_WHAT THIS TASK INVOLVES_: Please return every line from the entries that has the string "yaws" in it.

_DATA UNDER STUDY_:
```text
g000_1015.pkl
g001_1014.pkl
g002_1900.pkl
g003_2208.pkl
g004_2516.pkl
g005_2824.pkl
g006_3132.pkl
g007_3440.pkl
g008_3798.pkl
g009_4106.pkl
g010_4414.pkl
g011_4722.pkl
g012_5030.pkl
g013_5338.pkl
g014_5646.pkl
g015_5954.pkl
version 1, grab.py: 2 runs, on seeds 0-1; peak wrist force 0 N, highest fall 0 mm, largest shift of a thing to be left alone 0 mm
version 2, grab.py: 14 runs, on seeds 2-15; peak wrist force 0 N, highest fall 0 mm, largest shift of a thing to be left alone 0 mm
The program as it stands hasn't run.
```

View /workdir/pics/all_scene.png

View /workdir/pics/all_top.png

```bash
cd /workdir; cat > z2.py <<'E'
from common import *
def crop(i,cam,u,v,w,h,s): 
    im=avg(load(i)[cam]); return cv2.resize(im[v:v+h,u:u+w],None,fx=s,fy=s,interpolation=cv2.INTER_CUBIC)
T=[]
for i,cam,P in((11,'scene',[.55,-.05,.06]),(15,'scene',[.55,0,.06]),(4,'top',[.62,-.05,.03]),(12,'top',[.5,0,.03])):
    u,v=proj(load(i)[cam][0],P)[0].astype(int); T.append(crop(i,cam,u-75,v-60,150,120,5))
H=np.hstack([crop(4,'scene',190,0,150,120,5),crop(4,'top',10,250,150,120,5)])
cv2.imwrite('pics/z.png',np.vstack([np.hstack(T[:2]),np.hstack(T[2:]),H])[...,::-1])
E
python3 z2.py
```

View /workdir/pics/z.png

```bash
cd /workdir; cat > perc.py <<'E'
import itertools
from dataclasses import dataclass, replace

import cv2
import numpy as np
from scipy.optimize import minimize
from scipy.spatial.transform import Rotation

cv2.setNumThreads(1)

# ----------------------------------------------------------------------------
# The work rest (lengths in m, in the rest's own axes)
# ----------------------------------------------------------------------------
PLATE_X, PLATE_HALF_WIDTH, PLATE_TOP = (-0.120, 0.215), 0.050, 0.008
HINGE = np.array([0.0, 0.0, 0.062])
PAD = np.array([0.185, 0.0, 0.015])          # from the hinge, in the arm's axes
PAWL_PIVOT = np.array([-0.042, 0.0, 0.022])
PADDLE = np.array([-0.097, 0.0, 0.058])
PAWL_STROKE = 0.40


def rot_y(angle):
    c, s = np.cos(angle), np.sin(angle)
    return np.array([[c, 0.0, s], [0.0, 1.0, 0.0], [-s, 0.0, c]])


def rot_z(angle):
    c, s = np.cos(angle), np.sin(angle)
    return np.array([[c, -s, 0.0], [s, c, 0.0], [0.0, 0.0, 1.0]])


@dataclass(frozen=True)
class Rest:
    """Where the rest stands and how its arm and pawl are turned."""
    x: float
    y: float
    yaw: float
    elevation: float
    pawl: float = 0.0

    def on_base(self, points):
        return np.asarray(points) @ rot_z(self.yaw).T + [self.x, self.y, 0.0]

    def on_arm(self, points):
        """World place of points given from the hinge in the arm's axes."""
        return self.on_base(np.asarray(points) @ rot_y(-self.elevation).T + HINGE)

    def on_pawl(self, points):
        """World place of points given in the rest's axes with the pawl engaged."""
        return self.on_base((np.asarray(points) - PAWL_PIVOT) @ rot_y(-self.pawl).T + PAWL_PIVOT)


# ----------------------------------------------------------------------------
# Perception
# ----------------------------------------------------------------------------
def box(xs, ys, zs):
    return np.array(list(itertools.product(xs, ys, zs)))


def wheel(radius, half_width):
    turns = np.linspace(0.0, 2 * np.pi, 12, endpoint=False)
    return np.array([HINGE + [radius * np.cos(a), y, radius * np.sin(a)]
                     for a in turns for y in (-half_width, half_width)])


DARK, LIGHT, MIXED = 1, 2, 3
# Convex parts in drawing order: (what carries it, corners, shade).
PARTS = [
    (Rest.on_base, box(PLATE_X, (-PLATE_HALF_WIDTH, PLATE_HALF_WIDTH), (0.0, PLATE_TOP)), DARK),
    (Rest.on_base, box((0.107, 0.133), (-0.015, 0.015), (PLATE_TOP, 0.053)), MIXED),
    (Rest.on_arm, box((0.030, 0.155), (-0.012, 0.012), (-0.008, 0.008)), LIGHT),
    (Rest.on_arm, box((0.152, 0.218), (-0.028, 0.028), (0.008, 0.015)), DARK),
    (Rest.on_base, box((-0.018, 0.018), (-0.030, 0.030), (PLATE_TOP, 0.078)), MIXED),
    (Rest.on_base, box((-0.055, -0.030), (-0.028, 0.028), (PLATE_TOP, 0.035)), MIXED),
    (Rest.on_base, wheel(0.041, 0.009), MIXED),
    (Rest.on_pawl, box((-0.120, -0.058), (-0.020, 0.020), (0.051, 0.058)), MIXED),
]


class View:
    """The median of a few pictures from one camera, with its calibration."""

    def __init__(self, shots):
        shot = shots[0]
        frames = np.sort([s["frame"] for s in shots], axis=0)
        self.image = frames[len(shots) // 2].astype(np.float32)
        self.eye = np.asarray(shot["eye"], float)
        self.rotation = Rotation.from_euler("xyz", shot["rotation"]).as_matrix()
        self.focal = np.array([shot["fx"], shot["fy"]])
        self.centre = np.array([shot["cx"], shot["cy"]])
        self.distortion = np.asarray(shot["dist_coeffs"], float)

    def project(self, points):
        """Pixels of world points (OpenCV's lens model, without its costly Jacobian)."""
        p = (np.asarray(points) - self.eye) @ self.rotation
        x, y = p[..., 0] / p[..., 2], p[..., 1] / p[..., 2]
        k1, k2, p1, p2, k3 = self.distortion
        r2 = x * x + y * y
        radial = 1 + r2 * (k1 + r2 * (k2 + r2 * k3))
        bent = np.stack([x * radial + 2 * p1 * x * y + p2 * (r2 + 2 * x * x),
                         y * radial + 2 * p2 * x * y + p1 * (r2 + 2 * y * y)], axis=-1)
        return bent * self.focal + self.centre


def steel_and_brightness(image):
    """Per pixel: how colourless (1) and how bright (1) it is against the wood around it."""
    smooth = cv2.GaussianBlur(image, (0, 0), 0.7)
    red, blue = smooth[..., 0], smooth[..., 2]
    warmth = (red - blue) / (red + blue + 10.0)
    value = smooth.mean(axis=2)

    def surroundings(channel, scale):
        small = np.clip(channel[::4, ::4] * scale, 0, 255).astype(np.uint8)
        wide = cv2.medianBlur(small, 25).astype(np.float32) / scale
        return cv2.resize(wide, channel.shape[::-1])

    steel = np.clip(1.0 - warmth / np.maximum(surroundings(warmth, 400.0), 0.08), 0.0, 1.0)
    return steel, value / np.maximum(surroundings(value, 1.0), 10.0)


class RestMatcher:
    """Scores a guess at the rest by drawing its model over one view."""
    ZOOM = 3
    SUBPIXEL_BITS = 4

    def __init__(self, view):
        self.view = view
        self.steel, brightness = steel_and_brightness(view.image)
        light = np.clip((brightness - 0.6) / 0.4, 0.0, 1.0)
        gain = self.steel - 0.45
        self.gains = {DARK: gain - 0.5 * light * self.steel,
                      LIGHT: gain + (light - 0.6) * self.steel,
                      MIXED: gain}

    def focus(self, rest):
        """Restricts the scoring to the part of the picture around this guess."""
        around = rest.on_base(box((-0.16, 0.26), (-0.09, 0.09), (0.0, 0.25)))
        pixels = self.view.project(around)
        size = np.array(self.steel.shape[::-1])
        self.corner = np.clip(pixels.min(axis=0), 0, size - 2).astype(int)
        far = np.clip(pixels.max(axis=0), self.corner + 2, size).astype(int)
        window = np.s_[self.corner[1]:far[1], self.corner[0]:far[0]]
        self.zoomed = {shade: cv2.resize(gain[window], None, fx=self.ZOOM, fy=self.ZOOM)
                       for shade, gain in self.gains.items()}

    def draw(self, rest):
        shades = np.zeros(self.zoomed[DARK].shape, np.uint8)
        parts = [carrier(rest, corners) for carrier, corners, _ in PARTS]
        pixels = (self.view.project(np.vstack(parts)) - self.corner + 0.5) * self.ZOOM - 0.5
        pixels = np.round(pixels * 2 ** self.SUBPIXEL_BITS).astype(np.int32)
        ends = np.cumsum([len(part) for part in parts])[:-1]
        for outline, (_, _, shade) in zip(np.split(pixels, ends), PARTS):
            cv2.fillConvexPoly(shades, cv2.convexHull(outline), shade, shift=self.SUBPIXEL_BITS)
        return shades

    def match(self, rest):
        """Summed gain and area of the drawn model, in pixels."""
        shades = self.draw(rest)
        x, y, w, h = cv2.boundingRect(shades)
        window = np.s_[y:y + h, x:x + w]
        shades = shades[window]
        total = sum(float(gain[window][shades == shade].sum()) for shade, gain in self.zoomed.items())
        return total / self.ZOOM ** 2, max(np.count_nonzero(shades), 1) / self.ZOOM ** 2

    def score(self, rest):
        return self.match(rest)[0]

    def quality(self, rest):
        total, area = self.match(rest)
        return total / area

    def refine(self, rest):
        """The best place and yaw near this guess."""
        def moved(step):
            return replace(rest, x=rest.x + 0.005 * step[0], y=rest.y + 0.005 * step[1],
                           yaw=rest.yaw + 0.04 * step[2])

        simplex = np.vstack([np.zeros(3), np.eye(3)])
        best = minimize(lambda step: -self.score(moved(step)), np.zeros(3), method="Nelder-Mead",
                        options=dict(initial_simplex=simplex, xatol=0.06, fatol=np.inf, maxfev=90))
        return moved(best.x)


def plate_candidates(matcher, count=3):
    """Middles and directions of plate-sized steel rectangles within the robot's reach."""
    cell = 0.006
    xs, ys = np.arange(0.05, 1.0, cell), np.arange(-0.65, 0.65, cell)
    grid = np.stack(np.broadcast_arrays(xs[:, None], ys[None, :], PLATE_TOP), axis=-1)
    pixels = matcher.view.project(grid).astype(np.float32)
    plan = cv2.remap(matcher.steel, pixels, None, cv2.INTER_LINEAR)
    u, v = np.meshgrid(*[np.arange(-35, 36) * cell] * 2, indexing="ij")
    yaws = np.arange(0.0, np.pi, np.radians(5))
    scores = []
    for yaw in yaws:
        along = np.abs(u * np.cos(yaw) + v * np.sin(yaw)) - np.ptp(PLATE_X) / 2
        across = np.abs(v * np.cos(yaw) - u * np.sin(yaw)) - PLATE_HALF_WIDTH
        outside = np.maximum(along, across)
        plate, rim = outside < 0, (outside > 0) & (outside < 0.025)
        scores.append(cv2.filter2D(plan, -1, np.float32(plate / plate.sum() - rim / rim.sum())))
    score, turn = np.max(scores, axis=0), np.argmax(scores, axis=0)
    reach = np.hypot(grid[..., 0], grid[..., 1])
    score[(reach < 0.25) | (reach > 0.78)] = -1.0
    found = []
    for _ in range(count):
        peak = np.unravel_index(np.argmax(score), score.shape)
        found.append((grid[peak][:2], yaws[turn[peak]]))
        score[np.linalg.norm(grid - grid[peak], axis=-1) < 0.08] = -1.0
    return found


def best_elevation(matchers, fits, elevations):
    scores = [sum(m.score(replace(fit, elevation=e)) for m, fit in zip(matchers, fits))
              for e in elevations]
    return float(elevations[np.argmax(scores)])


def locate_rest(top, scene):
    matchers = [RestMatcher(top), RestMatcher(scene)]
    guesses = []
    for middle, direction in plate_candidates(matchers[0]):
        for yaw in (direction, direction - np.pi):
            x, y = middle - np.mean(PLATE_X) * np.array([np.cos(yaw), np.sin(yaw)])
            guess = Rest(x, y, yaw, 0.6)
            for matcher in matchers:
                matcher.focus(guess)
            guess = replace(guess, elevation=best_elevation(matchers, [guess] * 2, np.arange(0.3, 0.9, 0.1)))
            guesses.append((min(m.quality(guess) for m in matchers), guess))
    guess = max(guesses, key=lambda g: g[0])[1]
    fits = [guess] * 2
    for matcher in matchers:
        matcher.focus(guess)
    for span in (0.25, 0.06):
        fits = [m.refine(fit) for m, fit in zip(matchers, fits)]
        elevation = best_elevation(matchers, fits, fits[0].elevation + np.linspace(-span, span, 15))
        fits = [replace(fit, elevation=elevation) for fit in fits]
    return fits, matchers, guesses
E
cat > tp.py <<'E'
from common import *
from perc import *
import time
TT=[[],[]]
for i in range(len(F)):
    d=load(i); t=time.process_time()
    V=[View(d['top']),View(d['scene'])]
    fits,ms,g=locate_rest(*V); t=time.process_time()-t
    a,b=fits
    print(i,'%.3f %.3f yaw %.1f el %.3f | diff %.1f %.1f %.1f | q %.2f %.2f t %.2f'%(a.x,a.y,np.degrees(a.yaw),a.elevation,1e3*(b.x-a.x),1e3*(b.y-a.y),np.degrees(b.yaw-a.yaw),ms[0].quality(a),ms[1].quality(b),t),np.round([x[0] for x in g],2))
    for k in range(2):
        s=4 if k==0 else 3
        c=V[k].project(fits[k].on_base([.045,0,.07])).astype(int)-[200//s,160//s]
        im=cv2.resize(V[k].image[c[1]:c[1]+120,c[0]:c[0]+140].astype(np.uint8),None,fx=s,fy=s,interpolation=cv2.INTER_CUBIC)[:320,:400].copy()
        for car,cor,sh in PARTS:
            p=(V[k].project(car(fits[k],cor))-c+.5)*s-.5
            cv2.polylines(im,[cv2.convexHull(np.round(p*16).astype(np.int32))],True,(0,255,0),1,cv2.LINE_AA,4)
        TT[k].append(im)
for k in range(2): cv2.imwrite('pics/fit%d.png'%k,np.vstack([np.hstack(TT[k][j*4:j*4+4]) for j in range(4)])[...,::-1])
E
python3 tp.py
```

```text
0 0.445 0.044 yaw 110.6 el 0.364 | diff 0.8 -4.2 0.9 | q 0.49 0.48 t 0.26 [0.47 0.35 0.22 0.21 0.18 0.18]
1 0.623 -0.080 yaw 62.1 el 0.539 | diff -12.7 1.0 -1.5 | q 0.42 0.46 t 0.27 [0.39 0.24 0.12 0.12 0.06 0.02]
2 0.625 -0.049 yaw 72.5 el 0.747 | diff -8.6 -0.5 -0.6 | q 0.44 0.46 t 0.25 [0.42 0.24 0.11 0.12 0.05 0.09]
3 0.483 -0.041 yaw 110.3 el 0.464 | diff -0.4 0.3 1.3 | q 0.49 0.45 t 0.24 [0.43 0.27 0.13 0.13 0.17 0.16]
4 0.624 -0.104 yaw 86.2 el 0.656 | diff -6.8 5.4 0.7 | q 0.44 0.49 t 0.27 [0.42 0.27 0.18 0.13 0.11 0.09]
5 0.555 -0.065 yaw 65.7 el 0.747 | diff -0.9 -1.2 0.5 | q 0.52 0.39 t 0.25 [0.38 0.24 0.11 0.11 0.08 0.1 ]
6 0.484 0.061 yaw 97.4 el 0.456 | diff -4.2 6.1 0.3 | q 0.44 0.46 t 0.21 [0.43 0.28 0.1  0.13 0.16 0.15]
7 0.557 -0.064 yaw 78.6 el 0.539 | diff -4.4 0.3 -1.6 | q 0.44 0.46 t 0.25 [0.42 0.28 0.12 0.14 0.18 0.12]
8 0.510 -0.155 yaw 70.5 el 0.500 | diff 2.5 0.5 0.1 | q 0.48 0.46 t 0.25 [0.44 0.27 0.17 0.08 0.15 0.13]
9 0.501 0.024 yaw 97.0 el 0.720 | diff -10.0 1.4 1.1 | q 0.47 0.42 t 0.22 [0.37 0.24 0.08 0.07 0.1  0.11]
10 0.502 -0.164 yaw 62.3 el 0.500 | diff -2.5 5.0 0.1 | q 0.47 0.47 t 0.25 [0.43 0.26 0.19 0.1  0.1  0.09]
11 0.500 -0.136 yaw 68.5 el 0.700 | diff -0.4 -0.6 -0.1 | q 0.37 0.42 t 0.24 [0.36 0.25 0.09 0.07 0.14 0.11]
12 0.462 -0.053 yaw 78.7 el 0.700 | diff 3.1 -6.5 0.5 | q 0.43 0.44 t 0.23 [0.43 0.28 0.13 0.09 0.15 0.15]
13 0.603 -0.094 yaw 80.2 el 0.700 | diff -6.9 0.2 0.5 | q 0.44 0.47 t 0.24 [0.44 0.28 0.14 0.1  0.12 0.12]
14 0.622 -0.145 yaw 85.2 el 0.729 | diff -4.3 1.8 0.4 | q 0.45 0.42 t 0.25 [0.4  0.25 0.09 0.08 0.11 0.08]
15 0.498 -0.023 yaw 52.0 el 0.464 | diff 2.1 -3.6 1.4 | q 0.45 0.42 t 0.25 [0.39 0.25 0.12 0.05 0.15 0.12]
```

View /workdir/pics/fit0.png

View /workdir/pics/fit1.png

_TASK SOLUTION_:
    yaws = np.arange(0.0, np.pi, np.radians(5))
    for yaw in yaws:
        found.append((grid[peak][:2], yaws[turn[peak]]))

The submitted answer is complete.